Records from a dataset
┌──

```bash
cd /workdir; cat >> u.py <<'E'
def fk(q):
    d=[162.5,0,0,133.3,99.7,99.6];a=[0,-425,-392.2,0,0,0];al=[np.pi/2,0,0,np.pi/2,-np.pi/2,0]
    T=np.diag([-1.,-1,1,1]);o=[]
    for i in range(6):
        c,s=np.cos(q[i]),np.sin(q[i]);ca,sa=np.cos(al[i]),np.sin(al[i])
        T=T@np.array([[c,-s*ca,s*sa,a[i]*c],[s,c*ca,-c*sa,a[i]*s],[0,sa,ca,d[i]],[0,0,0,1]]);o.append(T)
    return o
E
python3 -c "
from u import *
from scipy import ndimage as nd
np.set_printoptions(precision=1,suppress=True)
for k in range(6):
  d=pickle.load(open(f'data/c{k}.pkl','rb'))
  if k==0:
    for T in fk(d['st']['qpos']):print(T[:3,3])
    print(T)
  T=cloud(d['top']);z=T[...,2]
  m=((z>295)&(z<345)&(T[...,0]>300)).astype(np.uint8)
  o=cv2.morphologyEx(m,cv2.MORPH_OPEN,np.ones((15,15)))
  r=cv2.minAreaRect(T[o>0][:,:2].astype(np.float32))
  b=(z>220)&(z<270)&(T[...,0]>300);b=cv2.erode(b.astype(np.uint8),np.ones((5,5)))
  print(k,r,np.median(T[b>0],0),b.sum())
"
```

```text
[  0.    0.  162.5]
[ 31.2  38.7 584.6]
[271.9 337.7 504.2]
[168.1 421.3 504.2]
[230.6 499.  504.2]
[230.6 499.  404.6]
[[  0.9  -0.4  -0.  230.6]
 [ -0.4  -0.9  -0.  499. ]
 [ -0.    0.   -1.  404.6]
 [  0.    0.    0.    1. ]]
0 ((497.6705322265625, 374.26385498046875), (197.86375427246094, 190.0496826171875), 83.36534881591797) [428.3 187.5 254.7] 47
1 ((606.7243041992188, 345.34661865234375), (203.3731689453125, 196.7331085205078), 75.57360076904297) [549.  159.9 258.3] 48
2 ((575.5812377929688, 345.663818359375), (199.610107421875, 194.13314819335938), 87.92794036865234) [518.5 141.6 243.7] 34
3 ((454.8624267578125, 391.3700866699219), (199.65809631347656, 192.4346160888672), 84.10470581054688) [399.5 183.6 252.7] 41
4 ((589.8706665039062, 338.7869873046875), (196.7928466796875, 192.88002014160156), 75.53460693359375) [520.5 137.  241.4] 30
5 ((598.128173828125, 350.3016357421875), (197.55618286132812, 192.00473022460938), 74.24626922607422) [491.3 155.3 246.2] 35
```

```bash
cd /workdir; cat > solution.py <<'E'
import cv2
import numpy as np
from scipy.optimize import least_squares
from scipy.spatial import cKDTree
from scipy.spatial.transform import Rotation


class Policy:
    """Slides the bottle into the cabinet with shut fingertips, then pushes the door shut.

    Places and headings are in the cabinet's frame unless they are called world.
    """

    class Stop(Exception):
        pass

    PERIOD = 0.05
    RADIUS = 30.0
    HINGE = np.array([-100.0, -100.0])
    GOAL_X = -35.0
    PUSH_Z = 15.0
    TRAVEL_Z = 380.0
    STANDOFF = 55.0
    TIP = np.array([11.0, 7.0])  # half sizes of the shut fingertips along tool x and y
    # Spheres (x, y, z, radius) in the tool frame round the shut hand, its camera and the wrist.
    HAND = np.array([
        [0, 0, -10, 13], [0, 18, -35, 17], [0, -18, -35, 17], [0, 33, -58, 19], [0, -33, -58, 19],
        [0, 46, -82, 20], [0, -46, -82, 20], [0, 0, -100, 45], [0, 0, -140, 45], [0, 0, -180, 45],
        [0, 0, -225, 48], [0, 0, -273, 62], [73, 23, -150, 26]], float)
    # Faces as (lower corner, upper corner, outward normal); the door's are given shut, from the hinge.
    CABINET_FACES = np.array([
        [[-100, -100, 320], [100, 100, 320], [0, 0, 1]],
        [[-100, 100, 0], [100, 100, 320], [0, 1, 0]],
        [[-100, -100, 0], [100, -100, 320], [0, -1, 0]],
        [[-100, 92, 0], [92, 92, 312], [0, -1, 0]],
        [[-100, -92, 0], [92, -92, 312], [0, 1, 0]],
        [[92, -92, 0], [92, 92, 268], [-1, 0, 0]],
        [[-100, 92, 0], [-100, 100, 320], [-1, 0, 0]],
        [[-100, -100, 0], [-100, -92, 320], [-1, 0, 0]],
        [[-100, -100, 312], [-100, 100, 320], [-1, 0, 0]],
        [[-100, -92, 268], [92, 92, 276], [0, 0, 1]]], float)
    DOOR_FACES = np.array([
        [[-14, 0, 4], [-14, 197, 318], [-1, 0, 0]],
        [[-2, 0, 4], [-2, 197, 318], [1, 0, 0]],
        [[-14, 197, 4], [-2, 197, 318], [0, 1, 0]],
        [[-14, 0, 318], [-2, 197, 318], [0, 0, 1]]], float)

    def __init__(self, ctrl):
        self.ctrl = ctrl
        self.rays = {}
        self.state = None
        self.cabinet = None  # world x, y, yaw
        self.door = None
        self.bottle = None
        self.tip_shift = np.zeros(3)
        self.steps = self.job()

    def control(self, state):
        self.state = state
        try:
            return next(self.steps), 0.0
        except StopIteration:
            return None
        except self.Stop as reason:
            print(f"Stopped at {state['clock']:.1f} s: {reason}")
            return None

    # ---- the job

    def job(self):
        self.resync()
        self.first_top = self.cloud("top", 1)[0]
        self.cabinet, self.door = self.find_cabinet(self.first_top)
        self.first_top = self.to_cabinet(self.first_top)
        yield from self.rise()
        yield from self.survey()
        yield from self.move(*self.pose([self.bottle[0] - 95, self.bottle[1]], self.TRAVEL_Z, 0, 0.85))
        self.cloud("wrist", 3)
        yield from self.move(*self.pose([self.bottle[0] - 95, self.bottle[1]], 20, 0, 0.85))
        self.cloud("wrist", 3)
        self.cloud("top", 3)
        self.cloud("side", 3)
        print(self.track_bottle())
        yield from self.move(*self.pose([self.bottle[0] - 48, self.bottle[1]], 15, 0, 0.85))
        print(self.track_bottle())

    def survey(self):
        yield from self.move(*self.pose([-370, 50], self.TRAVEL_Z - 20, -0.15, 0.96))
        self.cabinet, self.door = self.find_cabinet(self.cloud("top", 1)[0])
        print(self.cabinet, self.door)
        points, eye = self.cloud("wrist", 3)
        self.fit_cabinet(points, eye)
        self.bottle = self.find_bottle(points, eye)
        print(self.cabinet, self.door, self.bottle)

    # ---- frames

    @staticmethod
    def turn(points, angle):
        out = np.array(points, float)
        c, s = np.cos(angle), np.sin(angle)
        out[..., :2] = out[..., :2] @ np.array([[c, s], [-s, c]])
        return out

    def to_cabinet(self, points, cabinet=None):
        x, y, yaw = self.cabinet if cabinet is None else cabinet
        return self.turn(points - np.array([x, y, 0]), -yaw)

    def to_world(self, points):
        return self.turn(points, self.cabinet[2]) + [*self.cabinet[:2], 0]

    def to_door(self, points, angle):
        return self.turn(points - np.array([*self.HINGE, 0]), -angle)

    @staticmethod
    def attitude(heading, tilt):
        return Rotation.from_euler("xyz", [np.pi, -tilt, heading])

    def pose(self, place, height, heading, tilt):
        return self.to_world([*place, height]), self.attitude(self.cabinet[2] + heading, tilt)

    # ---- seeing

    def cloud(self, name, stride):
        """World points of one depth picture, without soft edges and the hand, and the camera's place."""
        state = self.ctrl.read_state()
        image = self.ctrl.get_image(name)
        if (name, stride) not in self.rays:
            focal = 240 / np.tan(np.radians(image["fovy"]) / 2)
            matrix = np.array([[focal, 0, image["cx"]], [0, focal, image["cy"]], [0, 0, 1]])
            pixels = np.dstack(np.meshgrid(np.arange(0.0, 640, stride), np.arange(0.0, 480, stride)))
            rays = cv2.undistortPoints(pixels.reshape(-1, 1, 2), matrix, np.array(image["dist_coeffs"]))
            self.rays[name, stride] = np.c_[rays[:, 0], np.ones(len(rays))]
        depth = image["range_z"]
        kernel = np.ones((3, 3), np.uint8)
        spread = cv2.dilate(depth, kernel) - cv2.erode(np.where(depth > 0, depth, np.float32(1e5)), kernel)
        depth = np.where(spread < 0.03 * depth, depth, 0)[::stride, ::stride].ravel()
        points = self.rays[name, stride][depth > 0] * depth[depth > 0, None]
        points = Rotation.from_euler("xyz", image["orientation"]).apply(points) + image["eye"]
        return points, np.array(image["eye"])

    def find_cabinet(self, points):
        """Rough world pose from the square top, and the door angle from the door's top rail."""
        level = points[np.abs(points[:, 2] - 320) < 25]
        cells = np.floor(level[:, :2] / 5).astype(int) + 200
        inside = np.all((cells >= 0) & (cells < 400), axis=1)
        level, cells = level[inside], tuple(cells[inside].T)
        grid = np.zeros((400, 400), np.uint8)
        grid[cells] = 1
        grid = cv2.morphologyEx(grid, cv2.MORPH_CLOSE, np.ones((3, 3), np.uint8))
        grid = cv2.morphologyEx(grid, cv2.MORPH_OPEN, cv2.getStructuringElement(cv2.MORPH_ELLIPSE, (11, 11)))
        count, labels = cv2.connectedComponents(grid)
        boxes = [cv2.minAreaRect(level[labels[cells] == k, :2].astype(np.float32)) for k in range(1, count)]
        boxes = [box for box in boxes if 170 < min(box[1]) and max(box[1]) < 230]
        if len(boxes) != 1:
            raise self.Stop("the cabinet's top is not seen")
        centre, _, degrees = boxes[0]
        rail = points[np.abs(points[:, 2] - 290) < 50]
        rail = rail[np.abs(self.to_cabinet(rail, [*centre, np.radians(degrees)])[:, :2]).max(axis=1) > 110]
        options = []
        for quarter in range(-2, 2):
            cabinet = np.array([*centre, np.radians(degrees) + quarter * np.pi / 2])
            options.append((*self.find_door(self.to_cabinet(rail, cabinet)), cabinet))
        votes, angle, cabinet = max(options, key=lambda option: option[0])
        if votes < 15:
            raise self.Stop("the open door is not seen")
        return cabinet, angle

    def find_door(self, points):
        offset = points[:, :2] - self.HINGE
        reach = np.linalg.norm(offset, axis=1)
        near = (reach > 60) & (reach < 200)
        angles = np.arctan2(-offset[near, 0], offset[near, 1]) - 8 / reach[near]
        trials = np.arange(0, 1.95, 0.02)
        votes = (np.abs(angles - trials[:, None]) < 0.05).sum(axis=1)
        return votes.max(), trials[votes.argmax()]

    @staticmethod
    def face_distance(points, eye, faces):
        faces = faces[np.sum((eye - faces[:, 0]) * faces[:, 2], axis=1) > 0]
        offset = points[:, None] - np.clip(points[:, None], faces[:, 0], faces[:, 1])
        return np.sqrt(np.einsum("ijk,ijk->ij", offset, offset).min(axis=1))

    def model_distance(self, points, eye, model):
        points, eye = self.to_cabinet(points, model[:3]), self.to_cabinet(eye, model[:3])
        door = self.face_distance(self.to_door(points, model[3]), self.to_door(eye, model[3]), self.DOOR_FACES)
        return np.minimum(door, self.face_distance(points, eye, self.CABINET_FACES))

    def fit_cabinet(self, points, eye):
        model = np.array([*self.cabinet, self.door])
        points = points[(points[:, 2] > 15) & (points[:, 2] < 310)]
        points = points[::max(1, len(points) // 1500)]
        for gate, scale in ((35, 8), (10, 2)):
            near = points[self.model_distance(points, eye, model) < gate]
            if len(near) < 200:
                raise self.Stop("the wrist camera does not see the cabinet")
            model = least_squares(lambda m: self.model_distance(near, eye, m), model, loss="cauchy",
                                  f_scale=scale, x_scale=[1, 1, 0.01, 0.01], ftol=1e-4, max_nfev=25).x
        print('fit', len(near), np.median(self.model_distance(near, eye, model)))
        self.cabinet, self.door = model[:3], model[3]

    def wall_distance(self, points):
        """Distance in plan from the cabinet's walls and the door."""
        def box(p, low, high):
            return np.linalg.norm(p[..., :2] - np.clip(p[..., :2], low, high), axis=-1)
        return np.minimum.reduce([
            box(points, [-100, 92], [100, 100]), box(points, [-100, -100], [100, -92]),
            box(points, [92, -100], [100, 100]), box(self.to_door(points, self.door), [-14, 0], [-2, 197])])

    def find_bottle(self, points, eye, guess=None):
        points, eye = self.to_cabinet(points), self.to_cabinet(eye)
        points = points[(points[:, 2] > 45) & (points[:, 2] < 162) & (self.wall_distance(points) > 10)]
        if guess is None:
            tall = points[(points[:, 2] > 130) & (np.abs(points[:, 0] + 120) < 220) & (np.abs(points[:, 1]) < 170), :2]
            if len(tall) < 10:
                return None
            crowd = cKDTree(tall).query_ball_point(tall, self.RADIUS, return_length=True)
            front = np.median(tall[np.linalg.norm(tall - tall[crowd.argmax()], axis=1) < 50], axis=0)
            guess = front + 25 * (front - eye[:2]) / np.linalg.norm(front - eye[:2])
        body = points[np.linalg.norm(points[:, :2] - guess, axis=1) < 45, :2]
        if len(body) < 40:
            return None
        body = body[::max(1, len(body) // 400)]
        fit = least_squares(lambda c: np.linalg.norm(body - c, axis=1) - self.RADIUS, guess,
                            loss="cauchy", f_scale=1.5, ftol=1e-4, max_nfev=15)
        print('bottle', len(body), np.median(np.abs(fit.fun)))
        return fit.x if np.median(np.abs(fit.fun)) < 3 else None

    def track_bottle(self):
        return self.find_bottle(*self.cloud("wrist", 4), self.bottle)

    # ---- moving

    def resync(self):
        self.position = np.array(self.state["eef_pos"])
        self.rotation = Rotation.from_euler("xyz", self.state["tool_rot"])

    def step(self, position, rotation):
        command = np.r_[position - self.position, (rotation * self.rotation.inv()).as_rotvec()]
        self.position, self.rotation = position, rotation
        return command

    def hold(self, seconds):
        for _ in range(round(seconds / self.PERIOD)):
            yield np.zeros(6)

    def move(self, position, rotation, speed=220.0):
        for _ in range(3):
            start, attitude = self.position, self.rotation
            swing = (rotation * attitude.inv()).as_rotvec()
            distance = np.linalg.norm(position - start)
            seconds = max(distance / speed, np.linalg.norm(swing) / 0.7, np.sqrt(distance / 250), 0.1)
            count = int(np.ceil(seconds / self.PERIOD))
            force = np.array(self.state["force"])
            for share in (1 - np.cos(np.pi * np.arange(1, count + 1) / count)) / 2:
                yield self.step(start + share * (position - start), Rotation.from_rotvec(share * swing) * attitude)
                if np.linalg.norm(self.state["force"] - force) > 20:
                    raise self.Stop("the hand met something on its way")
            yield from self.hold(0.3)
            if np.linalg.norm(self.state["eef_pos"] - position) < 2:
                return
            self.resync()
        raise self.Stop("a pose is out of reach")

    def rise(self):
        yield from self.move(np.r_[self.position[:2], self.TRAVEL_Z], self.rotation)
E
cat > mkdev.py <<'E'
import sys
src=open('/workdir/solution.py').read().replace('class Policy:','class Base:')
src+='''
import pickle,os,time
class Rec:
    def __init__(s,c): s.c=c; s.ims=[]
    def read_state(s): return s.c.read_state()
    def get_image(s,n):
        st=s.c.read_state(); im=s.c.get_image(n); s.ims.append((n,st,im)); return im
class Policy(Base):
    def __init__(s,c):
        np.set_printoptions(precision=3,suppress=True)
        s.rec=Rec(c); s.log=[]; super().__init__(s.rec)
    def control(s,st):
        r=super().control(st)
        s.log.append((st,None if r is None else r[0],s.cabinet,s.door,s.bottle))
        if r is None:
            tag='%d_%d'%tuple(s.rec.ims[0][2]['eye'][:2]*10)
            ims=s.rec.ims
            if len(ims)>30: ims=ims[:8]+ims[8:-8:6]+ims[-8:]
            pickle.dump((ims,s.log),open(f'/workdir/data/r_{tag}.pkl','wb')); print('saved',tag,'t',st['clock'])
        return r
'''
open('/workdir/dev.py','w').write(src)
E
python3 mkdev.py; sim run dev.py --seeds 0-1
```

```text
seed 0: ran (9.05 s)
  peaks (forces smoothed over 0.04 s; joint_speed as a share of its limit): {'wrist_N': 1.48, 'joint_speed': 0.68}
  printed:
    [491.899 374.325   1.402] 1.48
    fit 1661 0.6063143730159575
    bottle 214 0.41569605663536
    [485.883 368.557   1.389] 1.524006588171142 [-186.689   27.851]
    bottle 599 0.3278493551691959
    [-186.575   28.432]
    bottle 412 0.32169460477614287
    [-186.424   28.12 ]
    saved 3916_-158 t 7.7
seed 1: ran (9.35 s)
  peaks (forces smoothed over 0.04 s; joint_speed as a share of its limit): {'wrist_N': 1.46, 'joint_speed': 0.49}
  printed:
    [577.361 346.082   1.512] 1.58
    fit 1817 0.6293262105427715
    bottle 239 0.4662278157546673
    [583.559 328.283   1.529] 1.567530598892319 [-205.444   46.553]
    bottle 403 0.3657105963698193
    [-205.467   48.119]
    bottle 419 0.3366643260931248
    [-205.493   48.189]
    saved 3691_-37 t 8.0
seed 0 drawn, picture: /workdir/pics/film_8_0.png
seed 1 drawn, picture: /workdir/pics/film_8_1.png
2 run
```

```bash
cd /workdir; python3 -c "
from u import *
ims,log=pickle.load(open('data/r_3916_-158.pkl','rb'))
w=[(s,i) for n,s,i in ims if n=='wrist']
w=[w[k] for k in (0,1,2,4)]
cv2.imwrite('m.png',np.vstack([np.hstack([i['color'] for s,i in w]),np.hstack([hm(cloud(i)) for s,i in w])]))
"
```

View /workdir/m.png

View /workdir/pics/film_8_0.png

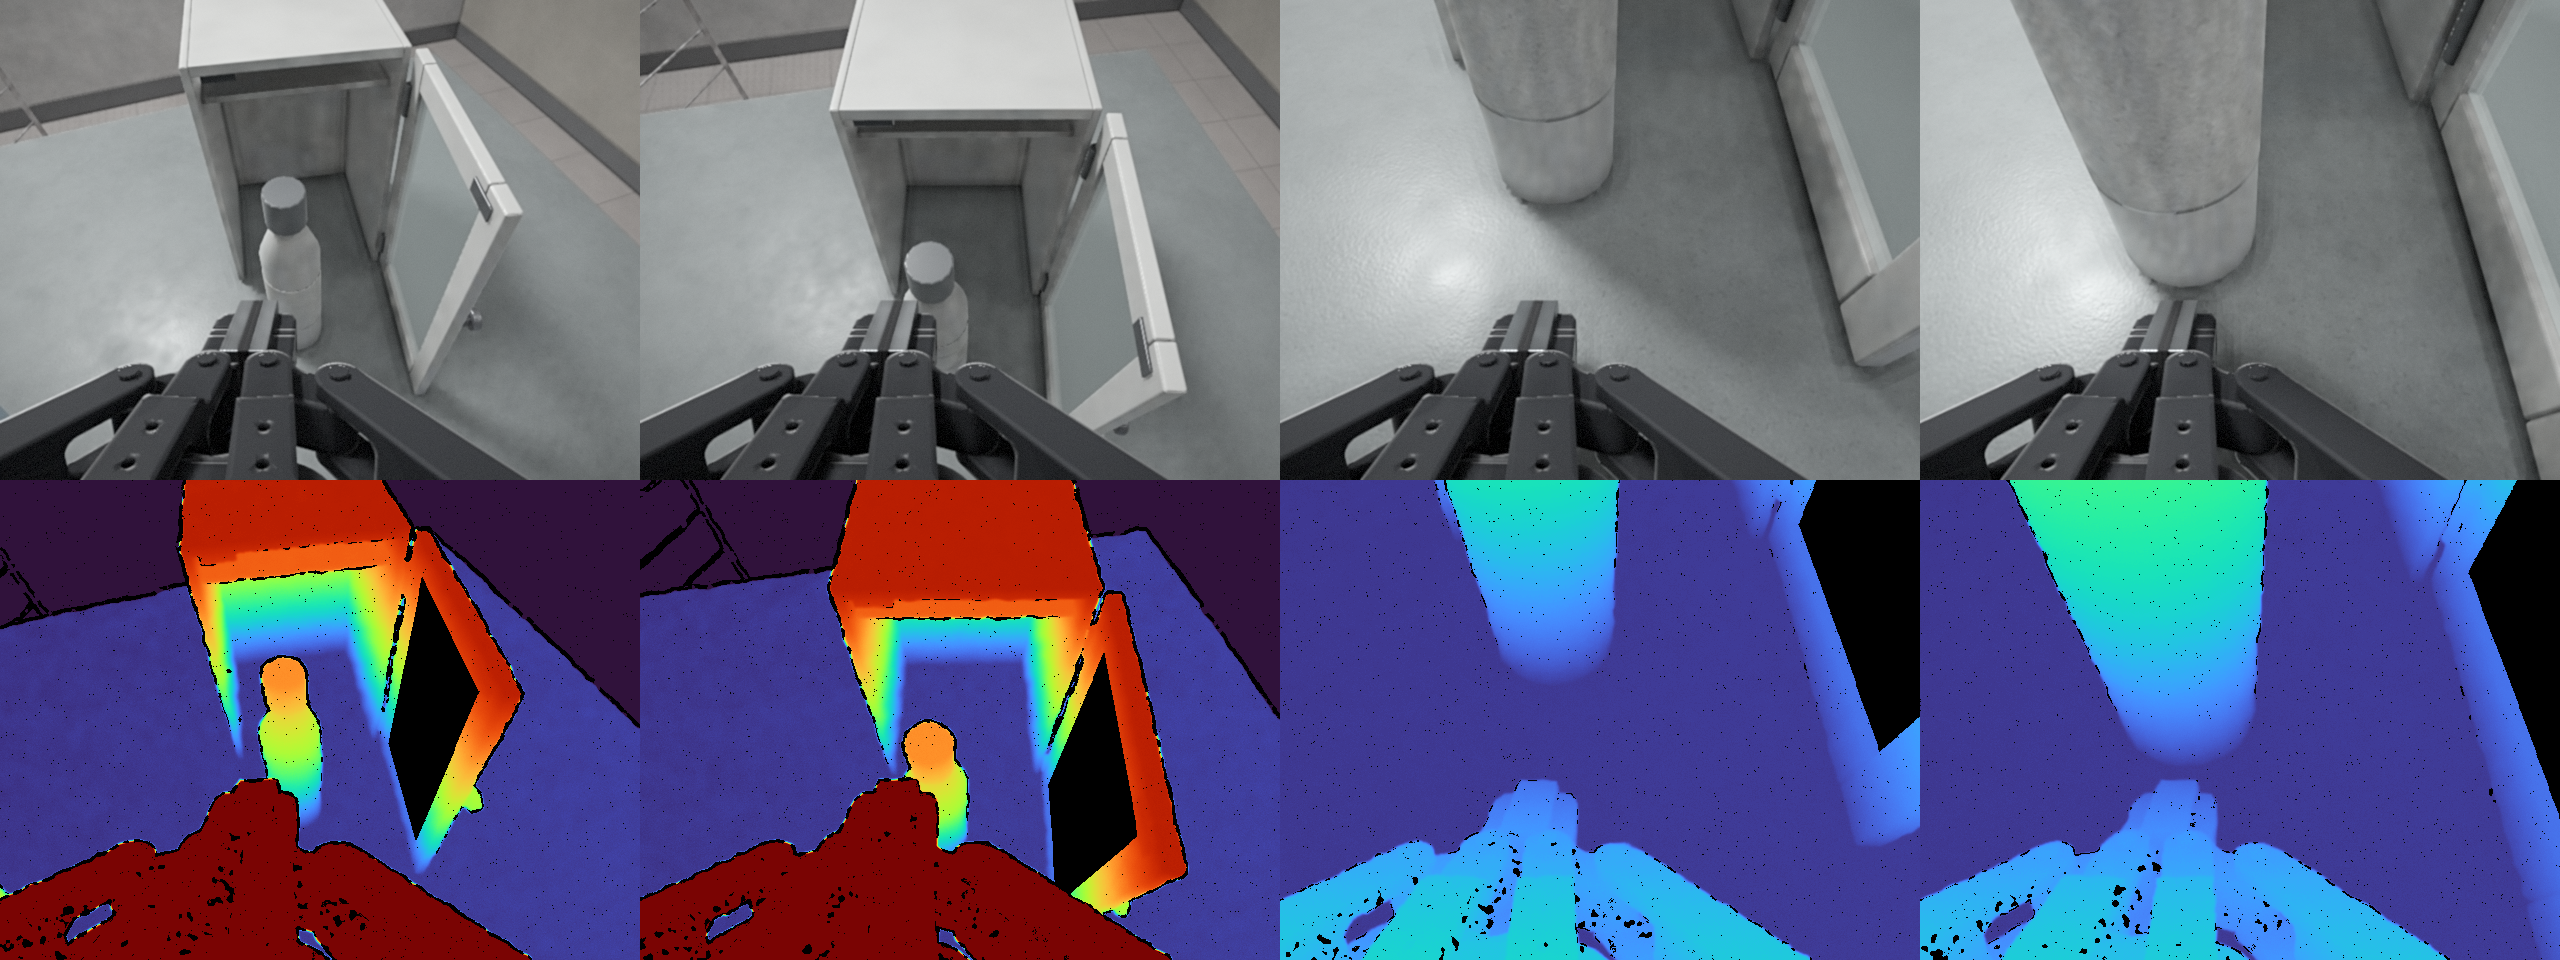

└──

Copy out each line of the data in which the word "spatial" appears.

from scipy.spatial import cKDTree
from scipy.spatial.transform import Rotation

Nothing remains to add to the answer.